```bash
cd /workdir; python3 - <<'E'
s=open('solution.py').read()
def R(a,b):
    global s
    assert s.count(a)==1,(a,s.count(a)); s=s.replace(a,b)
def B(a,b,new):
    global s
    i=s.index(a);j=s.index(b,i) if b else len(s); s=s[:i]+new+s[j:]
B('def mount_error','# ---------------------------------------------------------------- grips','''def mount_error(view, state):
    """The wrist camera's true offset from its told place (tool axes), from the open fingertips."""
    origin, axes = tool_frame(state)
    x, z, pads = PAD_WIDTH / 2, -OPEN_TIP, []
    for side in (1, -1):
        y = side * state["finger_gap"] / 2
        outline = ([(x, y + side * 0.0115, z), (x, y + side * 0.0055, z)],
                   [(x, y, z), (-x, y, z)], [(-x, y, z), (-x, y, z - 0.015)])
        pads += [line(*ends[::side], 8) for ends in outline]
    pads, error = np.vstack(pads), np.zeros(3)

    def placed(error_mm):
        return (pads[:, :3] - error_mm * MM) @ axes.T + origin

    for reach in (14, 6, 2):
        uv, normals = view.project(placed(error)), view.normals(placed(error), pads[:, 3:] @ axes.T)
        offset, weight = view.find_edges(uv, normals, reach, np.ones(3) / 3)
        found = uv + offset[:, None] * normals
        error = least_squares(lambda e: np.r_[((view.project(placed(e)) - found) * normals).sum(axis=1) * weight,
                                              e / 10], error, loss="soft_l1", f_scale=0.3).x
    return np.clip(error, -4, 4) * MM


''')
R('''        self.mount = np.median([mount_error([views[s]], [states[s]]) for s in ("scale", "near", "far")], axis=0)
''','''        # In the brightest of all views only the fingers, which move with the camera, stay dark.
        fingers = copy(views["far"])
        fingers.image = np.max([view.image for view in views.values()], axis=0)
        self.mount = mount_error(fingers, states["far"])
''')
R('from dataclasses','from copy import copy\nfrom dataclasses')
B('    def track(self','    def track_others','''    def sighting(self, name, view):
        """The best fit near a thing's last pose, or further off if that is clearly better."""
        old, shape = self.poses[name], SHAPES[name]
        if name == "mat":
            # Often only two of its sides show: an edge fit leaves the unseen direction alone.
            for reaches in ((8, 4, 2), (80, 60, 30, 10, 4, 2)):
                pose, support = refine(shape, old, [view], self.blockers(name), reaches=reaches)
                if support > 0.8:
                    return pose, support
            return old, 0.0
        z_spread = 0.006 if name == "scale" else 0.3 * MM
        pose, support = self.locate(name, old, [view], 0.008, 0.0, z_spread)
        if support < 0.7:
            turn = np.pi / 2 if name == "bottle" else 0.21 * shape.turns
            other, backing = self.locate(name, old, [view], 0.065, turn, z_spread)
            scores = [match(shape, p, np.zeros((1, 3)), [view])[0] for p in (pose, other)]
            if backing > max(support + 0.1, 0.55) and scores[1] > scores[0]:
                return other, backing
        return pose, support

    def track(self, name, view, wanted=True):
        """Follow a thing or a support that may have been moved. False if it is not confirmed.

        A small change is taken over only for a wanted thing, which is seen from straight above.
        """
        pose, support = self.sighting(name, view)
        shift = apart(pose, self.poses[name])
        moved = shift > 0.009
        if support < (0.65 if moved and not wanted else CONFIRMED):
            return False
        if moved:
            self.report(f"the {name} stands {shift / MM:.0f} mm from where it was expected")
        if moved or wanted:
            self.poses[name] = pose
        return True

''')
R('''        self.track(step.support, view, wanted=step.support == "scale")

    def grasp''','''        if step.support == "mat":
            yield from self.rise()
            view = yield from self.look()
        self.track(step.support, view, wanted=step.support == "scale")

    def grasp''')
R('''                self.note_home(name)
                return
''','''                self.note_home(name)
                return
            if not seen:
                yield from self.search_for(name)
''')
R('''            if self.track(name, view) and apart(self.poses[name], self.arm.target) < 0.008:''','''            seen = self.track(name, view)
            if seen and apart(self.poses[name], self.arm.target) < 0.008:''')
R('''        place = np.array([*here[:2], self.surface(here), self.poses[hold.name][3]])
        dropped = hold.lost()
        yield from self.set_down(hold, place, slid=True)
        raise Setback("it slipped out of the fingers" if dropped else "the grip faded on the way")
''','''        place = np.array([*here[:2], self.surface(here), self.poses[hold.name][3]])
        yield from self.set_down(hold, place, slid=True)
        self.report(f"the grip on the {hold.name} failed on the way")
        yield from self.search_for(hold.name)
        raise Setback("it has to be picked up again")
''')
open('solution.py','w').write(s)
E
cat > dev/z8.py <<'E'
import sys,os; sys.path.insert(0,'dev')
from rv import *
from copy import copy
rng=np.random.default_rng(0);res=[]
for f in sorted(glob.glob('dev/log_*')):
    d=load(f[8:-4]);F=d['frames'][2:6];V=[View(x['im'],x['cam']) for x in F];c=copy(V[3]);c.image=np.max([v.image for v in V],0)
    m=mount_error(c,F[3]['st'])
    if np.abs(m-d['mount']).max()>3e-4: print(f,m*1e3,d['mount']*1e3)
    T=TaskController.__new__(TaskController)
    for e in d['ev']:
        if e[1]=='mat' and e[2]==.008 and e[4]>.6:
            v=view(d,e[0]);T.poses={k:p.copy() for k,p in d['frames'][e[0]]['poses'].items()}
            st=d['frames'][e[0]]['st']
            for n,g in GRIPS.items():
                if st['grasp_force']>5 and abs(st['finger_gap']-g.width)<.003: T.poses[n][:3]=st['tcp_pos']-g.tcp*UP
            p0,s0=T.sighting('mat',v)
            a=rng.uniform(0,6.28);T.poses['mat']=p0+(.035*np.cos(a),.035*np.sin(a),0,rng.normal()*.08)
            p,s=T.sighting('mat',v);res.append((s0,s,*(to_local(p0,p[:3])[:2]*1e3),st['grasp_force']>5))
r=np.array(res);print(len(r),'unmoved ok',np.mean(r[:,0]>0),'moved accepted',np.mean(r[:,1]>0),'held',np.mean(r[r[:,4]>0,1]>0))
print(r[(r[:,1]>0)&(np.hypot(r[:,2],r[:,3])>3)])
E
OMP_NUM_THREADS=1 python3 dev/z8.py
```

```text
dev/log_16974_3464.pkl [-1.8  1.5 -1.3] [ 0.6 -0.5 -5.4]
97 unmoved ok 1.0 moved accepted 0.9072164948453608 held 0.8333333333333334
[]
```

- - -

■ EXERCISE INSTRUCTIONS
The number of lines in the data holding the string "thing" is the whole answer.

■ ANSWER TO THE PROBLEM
3